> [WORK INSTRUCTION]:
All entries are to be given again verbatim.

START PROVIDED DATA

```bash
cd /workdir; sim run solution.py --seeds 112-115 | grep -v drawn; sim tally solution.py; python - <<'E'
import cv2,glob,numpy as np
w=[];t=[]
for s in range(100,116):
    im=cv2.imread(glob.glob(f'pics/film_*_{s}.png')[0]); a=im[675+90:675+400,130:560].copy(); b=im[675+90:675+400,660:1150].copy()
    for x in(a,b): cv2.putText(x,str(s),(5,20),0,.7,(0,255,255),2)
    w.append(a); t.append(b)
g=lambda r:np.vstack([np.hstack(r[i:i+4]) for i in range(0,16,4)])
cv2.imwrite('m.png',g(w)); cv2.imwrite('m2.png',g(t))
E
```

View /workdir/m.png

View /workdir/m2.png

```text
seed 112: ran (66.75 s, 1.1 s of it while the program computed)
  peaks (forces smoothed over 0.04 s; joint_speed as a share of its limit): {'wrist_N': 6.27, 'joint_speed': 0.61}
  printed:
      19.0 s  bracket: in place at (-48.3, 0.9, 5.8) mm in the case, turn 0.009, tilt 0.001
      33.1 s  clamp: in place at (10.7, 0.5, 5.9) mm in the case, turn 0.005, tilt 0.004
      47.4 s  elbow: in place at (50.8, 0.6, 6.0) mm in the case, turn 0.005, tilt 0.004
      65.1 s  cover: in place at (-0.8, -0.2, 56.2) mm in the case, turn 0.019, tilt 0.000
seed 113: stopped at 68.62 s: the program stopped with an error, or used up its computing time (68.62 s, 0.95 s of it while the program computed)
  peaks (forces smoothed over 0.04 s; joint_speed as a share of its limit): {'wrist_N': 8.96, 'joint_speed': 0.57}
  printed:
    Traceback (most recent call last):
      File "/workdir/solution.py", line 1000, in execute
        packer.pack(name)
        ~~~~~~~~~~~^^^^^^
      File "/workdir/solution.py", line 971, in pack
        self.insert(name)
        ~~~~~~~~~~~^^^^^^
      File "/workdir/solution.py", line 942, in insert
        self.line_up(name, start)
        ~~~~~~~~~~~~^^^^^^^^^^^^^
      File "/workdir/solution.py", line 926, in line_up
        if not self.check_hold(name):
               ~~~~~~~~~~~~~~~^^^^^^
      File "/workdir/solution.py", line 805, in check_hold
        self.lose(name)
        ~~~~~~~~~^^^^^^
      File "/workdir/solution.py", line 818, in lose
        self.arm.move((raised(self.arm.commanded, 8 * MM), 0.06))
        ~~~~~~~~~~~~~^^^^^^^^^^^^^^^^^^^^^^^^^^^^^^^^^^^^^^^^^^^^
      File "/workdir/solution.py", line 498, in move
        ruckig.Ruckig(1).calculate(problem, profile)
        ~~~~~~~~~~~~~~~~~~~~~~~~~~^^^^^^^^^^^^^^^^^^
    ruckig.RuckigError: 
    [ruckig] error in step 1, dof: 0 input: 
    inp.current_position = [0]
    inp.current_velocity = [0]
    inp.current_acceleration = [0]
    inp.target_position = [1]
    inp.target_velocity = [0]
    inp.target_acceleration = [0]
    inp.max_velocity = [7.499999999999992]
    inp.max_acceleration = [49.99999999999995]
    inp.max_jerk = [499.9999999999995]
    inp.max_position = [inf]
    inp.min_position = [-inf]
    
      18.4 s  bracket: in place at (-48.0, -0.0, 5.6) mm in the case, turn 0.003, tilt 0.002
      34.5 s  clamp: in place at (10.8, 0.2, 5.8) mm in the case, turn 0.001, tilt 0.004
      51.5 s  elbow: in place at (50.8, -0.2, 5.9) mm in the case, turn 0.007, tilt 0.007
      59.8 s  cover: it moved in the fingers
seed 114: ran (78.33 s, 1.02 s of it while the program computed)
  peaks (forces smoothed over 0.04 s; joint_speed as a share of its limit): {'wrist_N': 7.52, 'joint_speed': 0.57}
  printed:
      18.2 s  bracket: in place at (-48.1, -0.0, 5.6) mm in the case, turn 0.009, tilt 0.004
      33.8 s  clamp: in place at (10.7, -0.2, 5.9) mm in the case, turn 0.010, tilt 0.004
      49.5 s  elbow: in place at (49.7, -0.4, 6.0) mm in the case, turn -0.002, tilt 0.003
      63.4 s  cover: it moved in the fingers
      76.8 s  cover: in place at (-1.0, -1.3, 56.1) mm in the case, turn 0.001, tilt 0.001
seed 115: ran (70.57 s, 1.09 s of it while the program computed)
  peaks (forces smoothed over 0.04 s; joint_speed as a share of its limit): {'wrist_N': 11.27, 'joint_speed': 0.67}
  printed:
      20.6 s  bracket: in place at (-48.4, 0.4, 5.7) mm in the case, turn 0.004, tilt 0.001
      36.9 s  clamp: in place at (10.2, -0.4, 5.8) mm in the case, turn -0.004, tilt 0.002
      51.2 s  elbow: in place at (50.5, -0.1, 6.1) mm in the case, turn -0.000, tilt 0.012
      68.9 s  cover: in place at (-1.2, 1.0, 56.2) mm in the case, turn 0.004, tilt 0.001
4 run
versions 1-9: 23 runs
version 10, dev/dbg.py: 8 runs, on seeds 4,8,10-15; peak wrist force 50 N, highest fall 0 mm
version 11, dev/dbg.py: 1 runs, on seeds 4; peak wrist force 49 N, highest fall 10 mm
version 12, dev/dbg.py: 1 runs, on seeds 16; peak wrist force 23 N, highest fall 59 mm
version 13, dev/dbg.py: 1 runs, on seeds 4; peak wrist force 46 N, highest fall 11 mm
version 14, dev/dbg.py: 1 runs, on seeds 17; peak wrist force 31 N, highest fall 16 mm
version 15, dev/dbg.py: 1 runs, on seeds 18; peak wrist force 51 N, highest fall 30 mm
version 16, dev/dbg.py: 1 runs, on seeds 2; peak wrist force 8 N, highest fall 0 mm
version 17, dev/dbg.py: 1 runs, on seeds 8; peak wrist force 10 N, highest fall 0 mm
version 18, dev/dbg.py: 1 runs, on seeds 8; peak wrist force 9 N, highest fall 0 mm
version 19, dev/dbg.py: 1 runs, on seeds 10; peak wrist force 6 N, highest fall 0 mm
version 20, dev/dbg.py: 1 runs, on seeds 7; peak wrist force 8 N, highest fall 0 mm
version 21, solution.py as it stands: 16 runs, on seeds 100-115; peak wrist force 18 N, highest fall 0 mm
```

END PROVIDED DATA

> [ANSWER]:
```bash
cd /workdir; sim run solution.py --seeds 112-115 | grep -v drawn; sim tally solution.py; python - <<'E'
import cv2,glob,numpy as np
w=[];t=[]
for s in range(100,116):
    im=cv2.imread(glob.glob(f'pics/film_*_{s}.png')[0]); a=im[675+90:675+400,130:560].copy(); b=im[675+90:675+400,660:1150].copy()
    for x in(a,b): cv2.putText(x,str(s),(5,20),0,.7,(0,255,255),2)
    w.append(a); t.append(b)
g=lambda r:np.vstack([np.hstack(r[i:i+4]) for i in range(0,16,4)])
cv2.imwrite('m.png',g(w)); cv2.imwrite('m2.png',g(t))
E
```

View /workdir/m.png

View /workdir/m2.png

```text
seed 112: ran (66.75 s, 1.1 s of it while the program computed)
  peaks (forces smoothed over 0.04 s; joint_speed as a share of its limit): {'wrist_N': 6.27, 'joint_speed': 0.61}
  printed:
      19.0 s  bracket: in place at (-48.3, 0.9, 5.8) mm in the case, turn 0.009, tilt 0.001
      33.1 s  clamp: in place at (10.7, 0.5, 5.9) mm in the case, turn 0.005, tilt 0.004
      47.4 s  elbow: in place at (50.8, 0.6, 6.0) mm in the case, turn 0.005, tilt 0.004
      65.1 s  cover: in place at (-0.8, -0.2, 56.2) mm in the case, turn 0.019, tilt 0.000
seed 113: stopped at 68.62 s: the program stopped with an error, or used up its computing time (68.62 s, 0.95 s of it while the program computed)
  peaks (forces smoothed over 0.04 s; joint_speed as a share of its limit): {'wrist_N': 8.96, 'joint_speed': 0.57}
  printed:
    Traceback (most recent call last):
      File "/workdir/solution.py", line 1000, in execute
        packer.pack(name)
        ~~~~~~~~~~~^^^^^^
      File "/workdir/solution.py", line 971, in pack
        self.insert(name)
        ~~~~~~~~~~~^^^^^^
      File "/workdir/solution.py", line 942, in insert
        self.line_up(name, start)
        ~~~~~~~~~~~~^^^^^^^^^^^^^
      File "/workdir/solution.py", line 926, in line_up
        if not self.check_hold(name):
               ~~~~~~~~~~~~~~~^^^^^^
      File "/workdir/solution.py", line 805, in check_hold
        self.lose(name)
        ~~~~~~~~~^^^^^^
      File "/workdir/solution.py", line 818, in lose
        self.arm.move((raised(self.arm.commanded, 8 * MM), 0.06))
        ~~~~~~~~~~~~~^^^^^^^^^^^^^^^^^^^^^^^^^^^^^^^^^^^^^^^^^^^^
      File "/workdir/solution.py", line 498, in move
        ruckig.Ruckig(1).calculate(problem, profile)
        ~~~~~~~~~~~~~~~~~~~~~~~~~~^^^^^^^^^^^^^^^^^^
    ruckig.RuckigError: 
    [ruckig] error in step 1, dof: 0 input: 
    inp.current_position = [0]
    inp.current_velocity = [0]
    inp.current_acceleration = [0]
    inp.target_position = [1]
    inp.target_velocity = [0]
    inp.target_acceleration = [0]
    inp.max_velocity = [7.499999999999992]
    inp.max_acceleration = [49.99999999999995]
    inp.max_jerk = [499.9999999999995]
    inp.max_position = [inf]
    inp.min_position = [-inf]
    
      18.4 s  bracket: in place at (-48.0, -0.0, 5.6) mm in the case, turn 0.003, tilt 0.002
      34.5 s  clamp: in place at (10.8, 0.2, 5.8) mm in the case, turn 0.001, tilt 0.004
      51.5 s  elbow: in place at (50.8, -0.2, 5.9) mm in the case, turn 0.007, tilt 0.007
      59.8 s  cover: it moved in the fingers
seed 114: ran (78.33 s, 1.02 s of it while the program computed)
  peaks (forces smoothed over 0.04 s; joint_speed as a share of its limit): {'wrist_N': 7.52, 'joint_speed': 0.57}
  printed:
      18.2 s  bracket: in place at (-48.1, -0.0, 5.6) mm in the case, turn 0.009, tilt 0.004
      33.8 s  clamp: in place at (10.7, -0.2, 5.9) mm in the case, turn 0.010, tilt 0.004
      49.5 s  elbow: in place at (49.7, -0.4, 6.0) mm in the case, turn -0.002, tilt 0.003
      63.4 s  cover: it moved in the fingers
      76.8 s  cover: in place at (-1.0, -1.3, 56.1) mm in the case, turn 0.001, tilt 0.001
seed 115: ran (70.57 s, 1.09 s of it while the program computed)
  peaks (forces smoothed over 0.04 s; joint_speed as a share of its limit): {'wrist_N': 11.27, 'joint_speed': 0.67}
  printed:
      20.6 s  bracket: in place at (-48.4, 0.4, 5.7) mm in the case, turn 0.004, tilt 0.001
      36.9 s  clamp: in place at (10.2, -0.4, 5.8) mm in the case, turn -0.004, tilt 0.002
      51.2 s  elbow: in place at (50.5, -0.1, 6.1) mm in the case, turn -0.000, tilt 0.012
      68.9 s  cover: in place at (-1.2, 1.0, 56.2) mm in the case, turn 0.004, tilt 0.001
4 run
versions 1-9: 23 runs
version 10, dev/dbg.py: 8 runs, on seeds 4,8,10-15; peak wrist force 50 N, highest fall 0 mm
version 11, dev/dbg.py: 1 runs, on seeds 4; peak wrist force 49 N, highest fall 10 mm
version 12, dev/dbg.py: 1 runs, on seeds 16; peak wrist force 23 N, highest fall 59 mm
version 13, dev/dbg.py: 1 runs, on seeds 4; peak wrist force 46 N, highest fall 11 mm
version 14, dev/dbg.py: 1 runs, on seeds 17; peak wrist force 31 N, highest fall 16 mm
version 15, dev/dbg.py: 1 runs, on seeds 18; peak wrist force 51 N, highest fall 30 mm
version 16, dev/dbg.py: 1 runs, on seeds 2; peak wrist force 8 N, highest fall 0 mm
version 17, dev/dbg.py: 1 runs, on seeds 8; peak wrist force 10 N, highest fall 0 mm
version 18, dev/dbg.py: 1 runs, on seeds 8; peak wrist force 9 N, highest fall 0 mm
version 19, dev/dbg.py: 1 runs, on seeds 10; peak wrist force 6 N, highest fall 0 mm
version 20, dev/dbg.py: 1 runs, on seeds 7; peak wrist force 8 N, highest fall 0 mm
version 21, solution.py as it stands: 16 runs, on seeds 100-115; peak wrist force 18 N, highest fall 0 mm
```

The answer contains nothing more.